Day of Shame

Last Friday’s dreadful attack on the Togolese football team in Kabinda yet again demonstrated how sport can be exploited for political purposes by those with little interest in the game that they have chosen to target. For this reason alone, it was correct that the British media devoted so much time and space to the story.

However, had the individuals involved not had any connection to the United Kingdom and more particularly to top Premier League teams, it seems very doubtful that the event would have received so much attention.

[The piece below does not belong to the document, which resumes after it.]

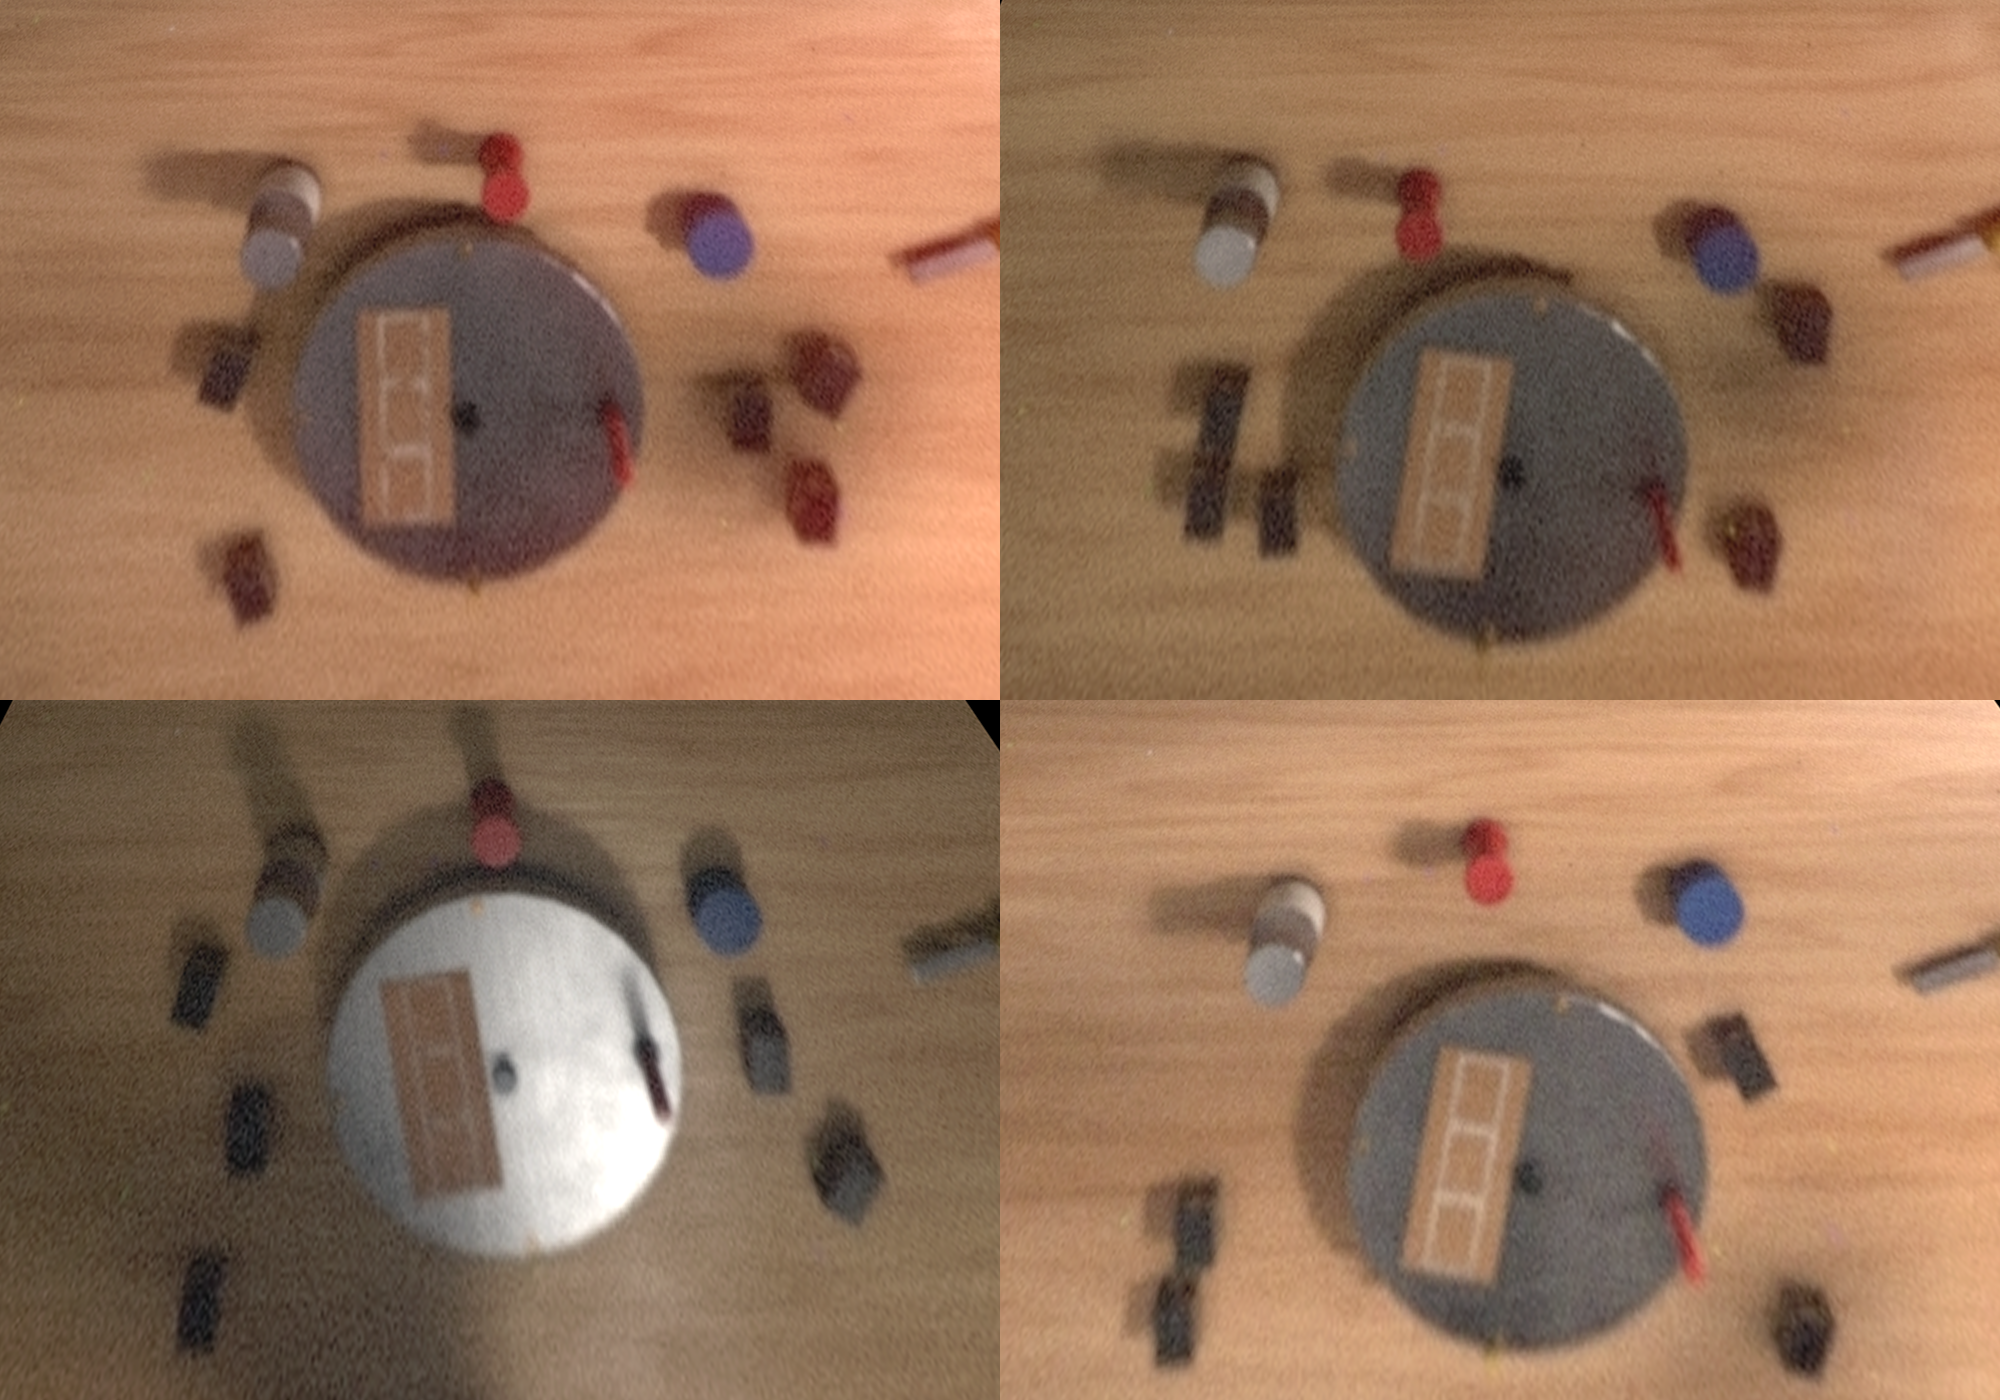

The African Cup of Nations has existed since 1957 yet it is only during the past decade that the domestic media has picked this event up. Co-incidentally, it is during this time that a clutch of top and prodigiously talented African footballers have chosen either to ply their trade in the Premier League and Coca Cola Championship, or have been picked up by scouts and agents as precious talents in the hope that they will blossom like many of those players spotted by Arsenal football club.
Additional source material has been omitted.